Şuruk, şöyle devam etti:

“Kadın gazeteciler kötü sağlık ve hayat şartlarından şikayetçiler ve bu durum hiçbir şekilde mahremiyetlerinin olmamasıyla birlikte daha da kötüleşiyor. Sahada çalışan pek çok kadın gazeteci, kaos ve panik ortamında, herhangi bir koruma ya da kişisel hijyen olmaksızın kaldırımlardaki açık çadırlarda uyumak zorunda kalıyor.”

“Kadın gazeteciler aynı zamanda birer aktivisttir”

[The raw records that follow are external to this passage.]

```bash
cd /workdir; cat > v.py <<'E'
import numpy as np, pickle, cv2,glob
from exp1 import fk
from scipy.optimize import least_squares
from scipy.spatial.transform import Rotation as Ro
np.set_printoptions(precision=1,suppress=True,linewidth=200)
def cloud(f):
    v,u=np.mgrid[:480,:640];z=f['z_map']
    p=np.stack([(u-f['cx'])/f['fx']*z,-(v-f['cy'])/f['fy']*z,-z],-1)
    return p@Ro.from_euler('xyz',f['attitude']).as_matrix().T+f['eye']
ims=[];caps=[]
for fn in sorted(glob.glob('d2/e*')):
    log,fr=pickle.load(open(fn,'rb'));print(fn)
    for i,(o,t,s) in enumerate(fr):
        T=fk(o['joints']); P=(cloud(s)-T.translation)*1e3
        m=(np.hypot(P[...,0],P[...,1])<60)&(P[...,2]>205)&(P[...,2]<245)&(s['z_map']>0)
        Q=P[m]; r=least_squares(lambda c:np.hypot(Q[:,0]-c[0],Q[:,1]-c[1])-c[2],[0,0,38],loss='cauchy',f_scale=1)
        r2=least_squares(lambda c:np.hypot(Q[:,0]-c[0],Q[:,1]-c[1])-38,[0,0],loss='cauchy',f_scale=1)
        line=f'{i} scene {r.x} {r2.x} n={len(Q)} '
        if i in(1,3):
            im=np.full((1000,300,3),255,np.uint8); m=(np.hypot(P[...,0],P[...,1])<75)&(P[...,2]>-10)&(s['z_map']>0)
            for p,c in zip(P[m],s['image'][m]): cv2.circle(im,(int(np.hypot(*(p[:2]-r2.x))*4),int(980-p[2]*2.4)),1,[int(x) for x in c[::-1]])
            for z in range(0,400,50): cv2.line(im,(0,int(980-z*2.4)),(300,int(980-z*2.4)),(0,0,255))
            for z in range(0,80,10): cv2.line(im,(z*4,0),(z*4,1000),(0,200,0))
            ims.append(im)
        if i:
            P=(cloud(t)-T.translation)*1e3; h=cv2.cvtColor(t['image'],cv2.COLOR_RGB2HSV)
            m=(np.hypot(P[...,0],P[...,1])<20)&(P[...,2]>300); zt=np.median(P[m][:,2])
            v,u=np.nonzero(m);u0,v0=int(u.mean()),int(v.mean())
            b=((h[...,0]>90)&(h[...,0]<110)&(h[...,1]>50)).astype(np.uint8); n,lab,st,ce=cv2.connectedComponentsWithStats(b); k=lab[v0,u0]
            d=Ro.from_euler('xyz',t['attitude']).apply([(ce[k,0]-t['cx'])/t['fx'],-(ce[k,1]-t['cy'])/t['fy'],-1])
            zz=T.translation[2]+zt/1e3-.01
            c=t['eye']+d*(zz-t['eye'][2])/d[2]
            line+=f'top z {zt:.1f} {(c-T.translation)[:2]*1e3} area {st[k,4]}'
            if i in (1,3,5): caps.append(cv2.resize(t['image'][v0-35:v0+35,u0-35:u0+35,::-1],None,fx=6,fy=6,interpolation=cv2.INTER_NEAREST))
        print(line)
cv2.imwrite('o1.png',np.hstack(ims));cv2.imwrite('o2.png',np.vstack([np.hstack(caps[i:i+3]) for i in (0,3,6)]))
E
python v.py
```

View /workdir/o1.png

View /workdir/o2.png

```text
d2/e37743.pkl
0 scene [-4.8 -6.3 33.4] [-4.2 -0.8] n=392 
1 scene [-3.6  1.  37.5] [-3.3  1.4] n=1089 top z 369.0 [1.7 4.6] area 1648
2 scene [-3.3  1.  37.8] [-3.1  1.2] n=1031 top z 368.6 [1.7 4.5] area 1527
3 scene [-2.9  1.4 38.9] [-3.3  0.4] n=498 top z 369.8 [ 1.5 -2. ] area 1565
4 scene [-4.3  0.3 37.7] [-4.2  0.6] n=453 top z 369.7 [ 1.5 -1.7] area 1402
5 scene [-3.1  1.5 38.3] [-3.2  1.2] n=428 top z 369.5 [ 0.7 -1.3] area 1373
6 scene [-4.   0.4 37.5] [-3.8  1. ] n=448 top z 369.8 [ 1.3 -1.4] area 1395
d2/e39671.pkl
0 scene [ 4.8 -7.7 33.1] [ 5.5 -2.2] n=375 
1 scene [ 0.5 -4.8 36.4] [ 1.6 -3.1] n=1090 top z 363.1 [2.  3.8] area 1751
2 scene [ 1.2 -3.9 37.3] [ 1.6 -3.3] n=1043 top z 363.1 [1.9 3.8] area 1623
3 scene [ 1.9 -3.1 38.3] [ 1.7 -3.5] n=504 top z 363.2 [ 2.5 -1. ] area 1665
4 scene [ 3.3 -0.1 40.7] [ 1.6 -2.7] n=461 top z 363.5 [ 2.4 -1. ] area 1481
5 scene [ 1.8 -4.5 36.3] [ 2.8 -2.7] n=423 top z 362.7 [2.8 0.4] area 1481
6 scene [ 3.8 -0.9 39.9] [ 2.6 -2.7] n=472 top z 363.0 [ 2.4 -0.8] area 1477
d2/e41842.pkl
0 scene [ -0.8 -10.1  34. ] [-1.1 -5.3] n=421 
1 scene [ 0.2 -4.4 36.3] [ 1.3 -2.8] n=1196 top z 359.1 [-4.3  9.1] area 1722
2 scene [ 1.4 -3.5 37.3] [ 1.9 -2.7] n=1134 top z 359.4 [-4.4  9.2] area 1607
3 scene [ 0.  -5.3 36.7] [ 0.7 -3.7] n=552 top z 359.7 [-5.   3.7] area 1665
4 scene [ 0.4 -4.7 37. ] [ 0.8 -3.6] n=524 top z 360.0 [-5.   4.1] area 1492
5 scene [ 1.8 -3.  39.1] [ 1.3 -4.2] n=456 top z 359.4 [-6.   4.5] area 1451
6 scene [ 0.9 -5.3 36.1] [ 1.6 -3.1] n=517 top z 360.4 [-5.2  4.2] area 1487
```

Filistinli Gazeteciler Sendikası Başkan Yardımcısı Tahsin el-Astal, çok sayıda kadının gazetecilik mesleğini seçtiklerini ve savaşın tehlikelerine rağmen bu mesleği icra etmekte ısrar ettiklerini söyledi.

Bunun Filistinli kadınların mücadelesinin ve medya sahnesinde en büyük etkiye sahip olan muazzam rollerinin önemli bir kanıtı olduğunun altının çizen Astal, “Gazetecilik İsrail'de bir suç haline geldi. Gazeteci Selma Kaddumi’nin, üzerinde gazeteci yeleğiyle tankların fotoğrafını çekmeye çalışırken İsrail ordusu tarafından vurulması olayında olduğu gibi kask, yelek ve kamera gibi kişinin gazeteci olduğunu gösteren araçlar artık gazetecileri hedef alınmaktan korunmuyor” ifadelerini kullandı.

İsrail Ordu Sözcüsü Avichai Adrai, İsrail ordusunun gazetecileri hedef aldığı yönündeki suçlamaları reddederek, ‘hava saldırıları ya da askeri hedeflere yönelik operasyonlar sırasında yaralanabilecek ya da ölebilecek olan gazetecilere kasıtlı olarak zarar verilmediğini’ söyledi.